Patrick McKenzie Profile picture
I work for the Internet and am an advisor to @stripe. These are my personal opinions unless otherwise noted.

Sep 14, 2020, 7 tweets

In an update on "we create our tools and then our tools create us", I wonder how the collaboration software we have is going to leave fingerprints on the types of organizations we build and how effective they are.

You know how you can *basically* tell when a SaaS app is built on Rails because of design patterns which are very common in the community and things it makes rather easy? I think we'll start to see that, but for companies.

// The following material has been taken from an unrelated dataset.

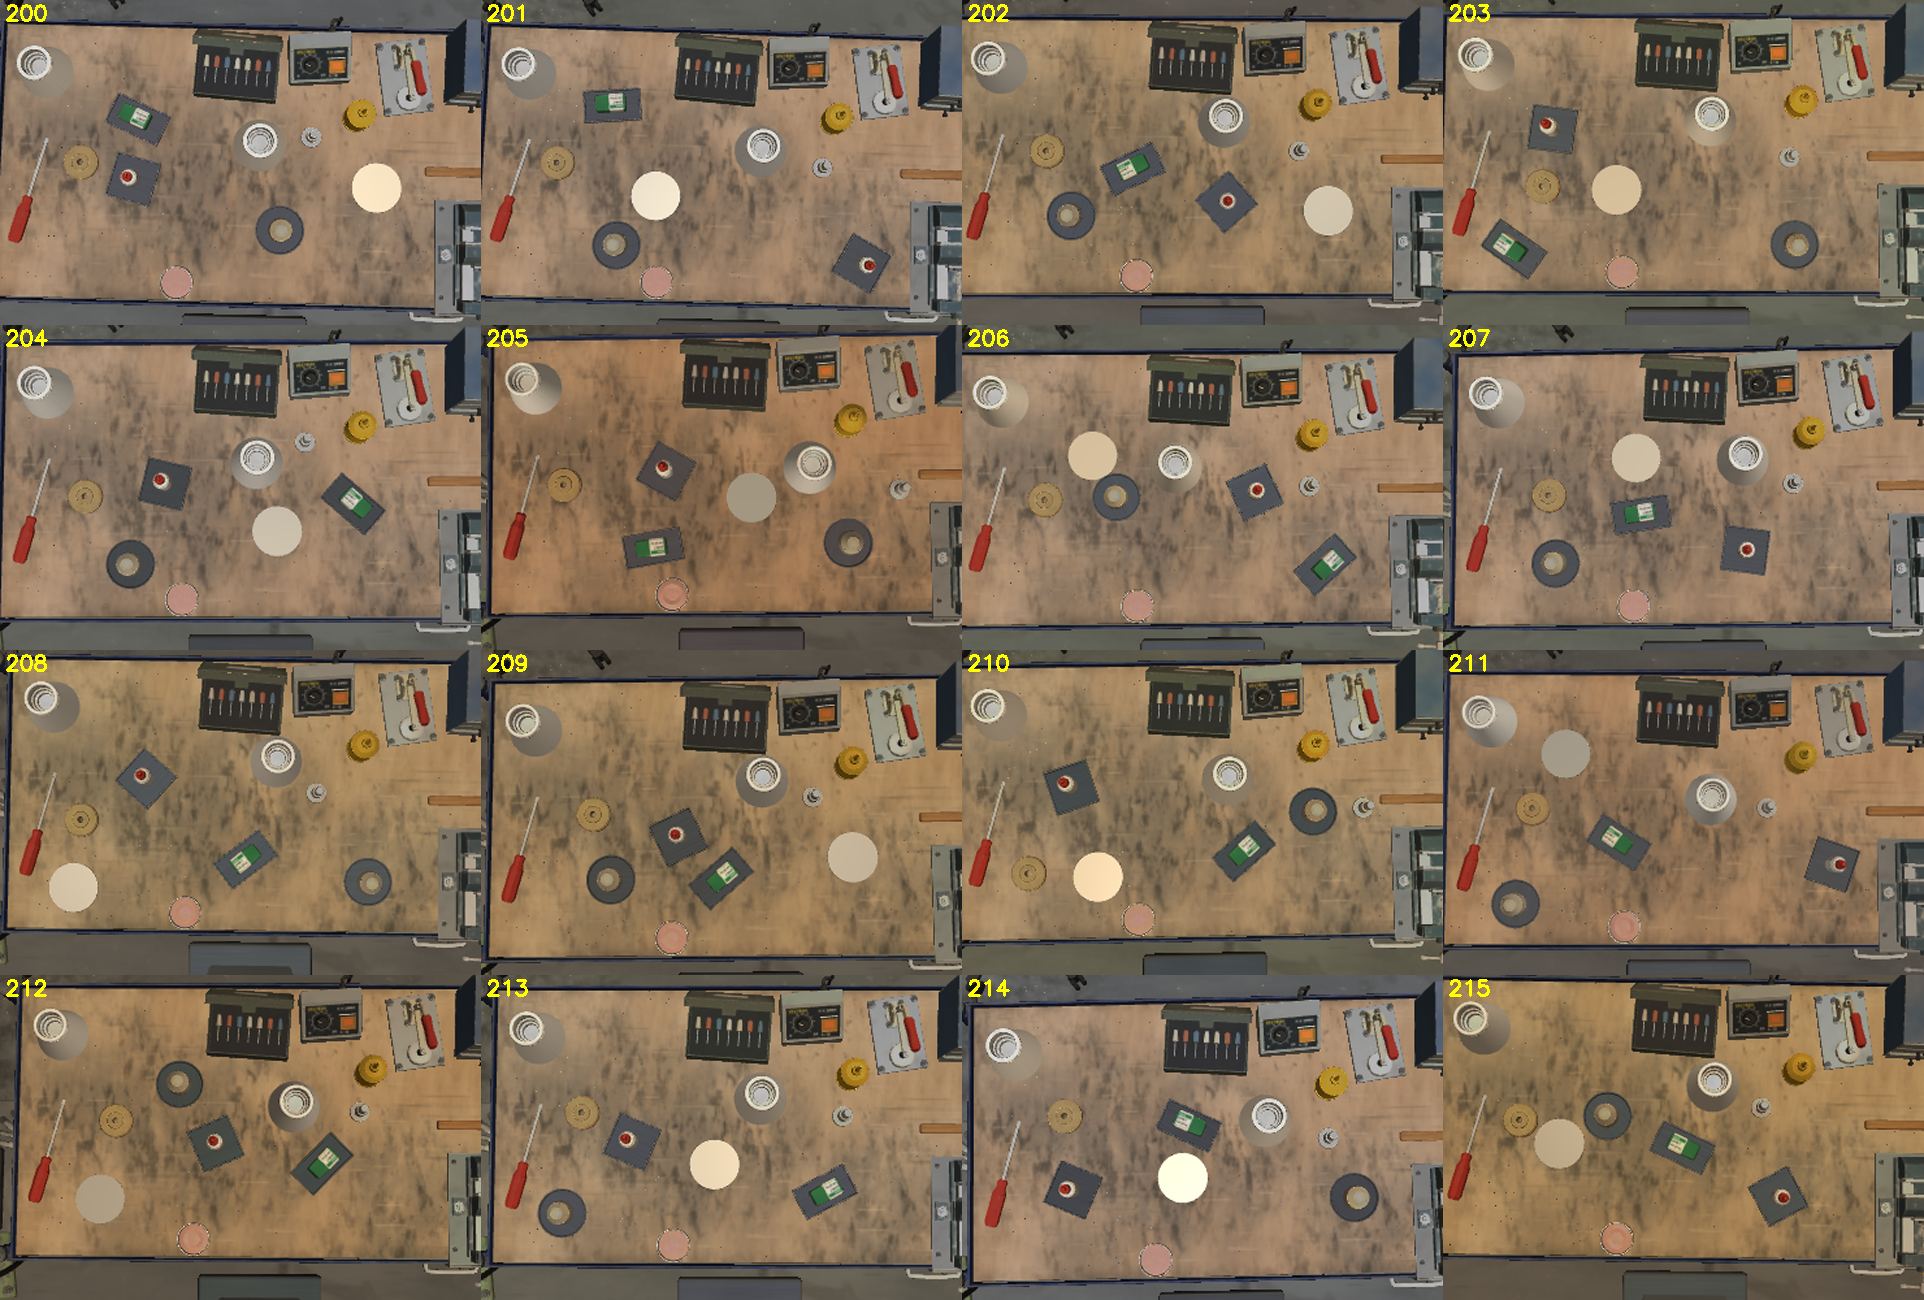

The most people you can have in a meeting productively is defined by Zoom, the maximum size of an organization's working memory by Google Docs, the interoperability of engineering teams by Jira / Github, the social dynamics of suborgs by emergent behaviors of first-gen Slackers.

I am reminded of someone, and I can't remember who it was, observing that a Japanese company made a feature request to Zoom "Can we set the amount of real estate speakers get onscreen in group view to reflect the hierarchy?"

Which might be a "too perfect to factcheck" anecdote.

I also think that some people are going to be "good at Zoom" or "good at Slack" in the same way that people say "good at Twitter", and I very much don't mean the traditional sense of software education "knows all the shortcuts and how to debug common issues."

Sooner or later executive performance reviews are going to start saying "Areas for improvement: relative to other executives at your level, your Zoom presence does not project confidence and vision. Work on transitions, unforced humor, microexpressions, and your lighting setup."

And eventually that review will not mention "Zoom presence" at all, in a same way that email ability has receded into the background as "things you assume somebody just has on total lock by a certain point or they'd never get anything done."